Violating the act would entail a fine of up to 100 pounds – a considerable amount of money at the time – or imprisonment or hard labour for up to six months.

Government sought to prohibit the common practice at the time of whites engaging in mutually-beneficial proprietary arrangements with black South Africans.

The Act also created the Natives Land Commission, tasked with determining which areas the above principle would and would not apply to.

It applied everywhere in the meantime, except in the native reserves.

Crucially, the act gave government the power to expropriate any land if the owners did not agree to comply with this scheme of social engineering.

Plaatje wrote that many white farmers and black tenants continued entering into mutually beneficial verbal arrangements because they were unaware of the Natives Land Act coming into operation, and thus exposed themselves to serious penalties.

Cooperation and transaction between white and black was effectively outlawed. The law stood in the way of non-racialism.

And today we risk going down the same path.

The constitutional protection for property rights introduced in the 1990s ensured that all South Africans would be entitled to own property where they pleased, and that if that property is seized by the State, compensation would be paid.

The Constitution recognised the necessity of restitution of property, which is a matter of justice.

Where it can be shown that property was taken – and the apartheid state kept clear records of its seizures of property – it must be returned to its legitimate owners or their descendants.

Under government’s proposed regime of expropriation without compensation, the focus will shift from the strengthening of property rights for all South Africans, particularly black South Africans, to vesting more power in the hands of the State.

Government justifies this almost exclusively on racialist rhetoric, just like the government in 1913 did.

The justice that the Constitution calls for will be replaced by political expediency.

Expropriation without compensation will benefit nobody other than the ruling elite and their cronies, and certainly not the poorest of our society.

It has been shown conclusively that strong protections for private property rights produce wealth.

The Fraser Institute’s Economic Freedom of the World report consistently ranks those countries with such protections in the top quartile of its index.

The World Justice Project’s Rule of Law Index, furthermore, measures governments’ respect for property rights and makes clear that providing adequate compensation when property is expropriated is fundamental to upholding the rule of law.

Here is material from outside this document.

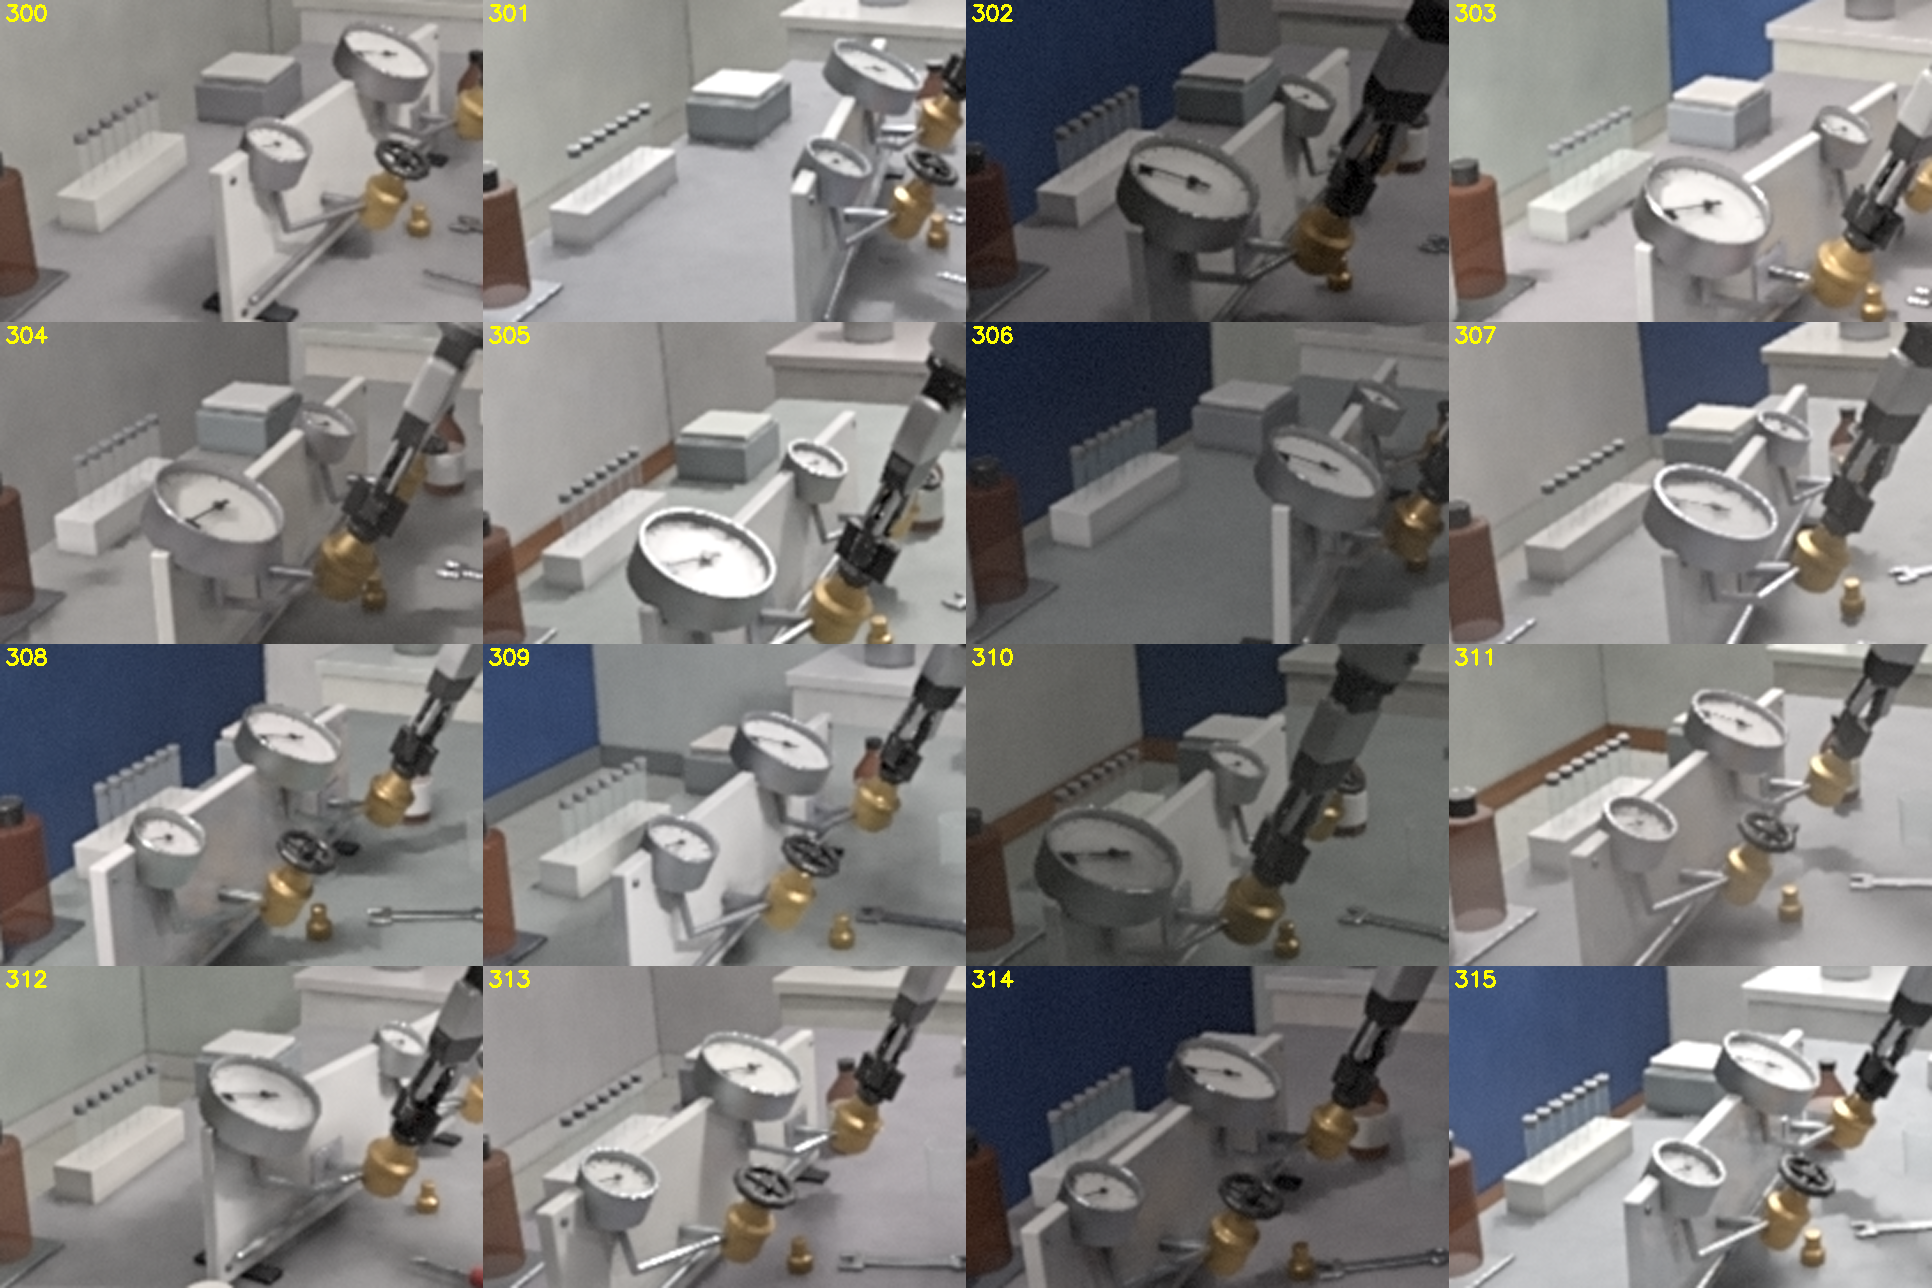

When both these indices are compared with measures of prosperity like the United Nations’ Human Development Index, the most prosperous countries are those that uphold and respect private property rights and the rule of law.

The Fraser Institute’s index even shows that the poorest 10% in free-market societies earn around seven times more than the poorest 10% in societies with controlled markets.

But private property is not only a key ingredient for the prosperity of all South Africans. It is also a fundamental part of human dignity.

Without the ability to keep and use the fruits of our labour, we lose the ability to decide for and take responsibility for ourselves.

Property rights are not some tool for commercial exploitation, but are an intrinsically human institution without which we cannot progress.

The Bill of Rights protects this institution, and has been consistently undermined over the last few years as South Africa’s declined ranking in both the economic freedom and Rule of Law indices shows.

Civil society must close ranks around the Constitution and its guarantee of protected private property, and tell government “never again.”

• Martin van Staden is Head of Legal Policy at the Free Market Foundation and is pursuing a Master of Laws at the University of Pretoria. He is author of ‘The Constitution and the Rule of Law’ (2019).